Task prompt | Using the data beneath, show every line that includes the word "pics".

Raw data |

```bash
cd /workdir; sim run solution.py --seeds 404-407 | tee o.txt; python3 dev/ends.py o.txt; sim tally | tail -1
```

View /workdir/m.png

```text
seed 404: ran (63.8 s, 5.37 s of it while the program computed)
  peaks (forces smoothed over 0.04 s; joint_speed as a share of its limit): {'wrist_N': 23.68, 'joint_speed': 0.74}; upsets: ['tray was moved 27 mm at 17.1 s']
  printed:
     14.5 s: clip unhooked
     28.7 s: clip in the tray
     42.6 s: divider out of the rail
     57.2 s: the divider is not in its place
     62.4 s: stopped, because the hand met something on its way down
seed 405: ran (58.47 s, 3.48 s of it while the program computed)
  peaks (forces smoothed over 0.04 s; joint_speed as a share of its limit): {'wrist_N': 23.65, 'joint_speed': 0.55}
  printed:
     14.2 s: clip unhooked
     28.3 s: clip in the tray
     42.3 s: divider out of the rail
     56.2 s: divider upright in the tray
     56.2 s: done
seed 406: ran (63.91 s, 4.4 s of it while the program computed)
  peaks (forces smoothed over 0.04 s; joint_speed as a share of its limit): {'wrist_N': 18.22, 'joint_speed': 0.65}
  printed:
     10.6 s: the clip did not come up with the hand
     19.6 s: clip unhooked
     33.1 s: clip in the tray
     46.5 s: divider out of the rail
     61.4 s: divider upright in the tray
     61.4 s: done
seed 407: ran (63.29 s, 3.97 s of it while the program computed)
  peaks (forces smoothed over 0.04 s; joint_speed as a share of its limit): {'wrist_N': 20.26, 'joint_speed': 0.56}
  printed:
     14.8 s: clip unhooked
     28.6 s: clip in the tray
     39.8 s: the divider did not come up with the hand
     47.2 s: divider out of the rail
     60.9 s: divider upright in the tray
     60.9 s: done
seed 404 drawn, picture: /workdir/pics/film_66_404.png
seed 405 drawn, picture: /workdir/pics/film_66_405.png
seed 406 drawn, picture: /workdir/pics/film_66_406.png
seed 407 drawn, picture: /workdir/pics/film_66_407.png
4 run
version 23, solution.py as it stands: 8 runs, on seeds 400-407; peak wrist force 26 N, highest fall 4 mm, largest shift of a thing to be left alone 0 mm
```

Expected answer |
seed 404 drawn, picture: /workdir/pics/film_66_404.png
seed 405 drawn, picture: /workdir/pics/film_66_405.png
seed 406 drawn, picture: /workdir/pics/film_66_406.png
seed 407 drawn, picture: /workdir/pics/film_66_407.png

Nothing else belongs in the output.